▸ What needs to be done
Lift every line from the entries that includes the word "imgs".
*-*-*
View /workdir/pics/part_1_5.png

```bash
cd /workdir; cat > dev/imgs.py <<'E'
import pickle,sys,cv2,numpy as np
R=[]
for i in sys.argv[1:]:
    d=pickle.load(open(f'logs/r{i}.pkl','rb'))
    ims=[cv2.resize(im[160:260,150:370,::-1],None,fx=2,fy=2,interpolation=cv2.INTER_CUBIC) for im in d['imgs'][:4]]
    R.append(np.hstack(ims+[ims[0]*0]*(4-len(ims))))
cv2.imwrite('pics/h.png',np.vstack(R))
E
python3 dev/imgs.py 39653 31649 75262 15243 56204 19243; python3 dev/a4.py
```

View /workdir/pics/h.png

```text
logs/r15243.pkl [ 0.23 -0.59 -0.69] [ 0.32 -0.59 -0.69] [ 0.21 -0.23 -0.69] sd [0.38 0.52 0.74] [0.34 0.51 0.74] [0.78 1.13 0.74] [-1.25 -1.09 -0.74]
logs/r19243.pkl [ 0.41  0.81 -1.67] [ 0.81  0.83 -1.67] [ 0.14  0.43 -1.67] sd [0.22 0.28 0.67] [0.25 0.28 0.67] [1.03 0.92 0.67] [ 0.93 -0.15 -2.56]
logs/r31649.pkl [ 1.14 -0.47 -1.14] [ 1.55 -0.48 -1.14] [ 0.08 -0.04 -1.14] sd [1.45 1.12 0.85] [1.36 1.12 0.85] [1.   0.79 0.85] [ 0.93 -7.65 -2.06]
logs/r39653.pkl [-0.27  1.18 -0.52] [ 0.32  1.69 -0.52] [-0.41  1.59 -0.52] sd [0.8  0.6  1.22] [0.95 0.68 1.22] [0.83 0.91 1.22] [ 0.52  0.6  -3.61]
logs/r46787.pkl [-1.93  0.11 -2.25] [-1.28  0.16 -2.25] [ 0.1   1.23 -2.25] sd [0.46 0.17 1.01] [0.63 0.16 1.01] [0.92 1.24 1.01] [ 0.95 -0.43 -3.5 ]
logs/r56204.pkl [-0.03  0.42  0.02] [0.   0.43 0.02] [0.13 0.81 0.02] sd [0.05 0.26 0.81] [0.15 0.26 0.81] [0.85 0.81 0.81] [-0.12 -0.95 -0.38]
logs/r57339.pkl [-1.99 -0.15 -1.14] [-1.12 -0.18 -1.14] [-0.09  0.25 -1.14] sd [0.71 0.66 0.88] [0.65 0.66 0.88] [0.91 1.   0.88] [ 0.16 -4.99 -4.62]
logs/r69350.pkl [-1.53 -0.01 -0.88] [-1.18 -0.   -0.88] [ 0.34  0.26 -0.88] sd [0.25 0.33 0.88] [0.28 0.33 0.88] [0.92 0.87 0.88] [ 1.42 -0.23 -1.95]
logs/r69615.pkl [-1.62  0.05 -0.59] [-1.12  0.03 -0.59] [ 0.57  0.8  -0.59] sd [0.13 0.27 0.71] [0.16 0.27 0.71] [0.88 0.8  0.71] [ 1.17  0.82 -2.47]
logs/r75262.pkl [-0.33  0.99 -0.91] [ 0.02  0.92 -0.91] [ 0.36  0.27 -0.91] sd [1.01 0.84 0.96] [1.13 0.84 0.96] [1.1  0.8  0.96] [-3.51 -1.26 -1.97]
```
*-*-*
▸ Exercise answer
cd /workdir; cat > dev/imgs.py <<'E'
    ims=[cv2.resize(im[160:260,150:370,::-1],None,fx=2,fy=2,interpolation=cv2.INTER_CUBIC) for im in d['imgs'][:4]]
python3 dev/imgs.py 39653 31649 75262 15243 56204 19243; python3 dev/a4.py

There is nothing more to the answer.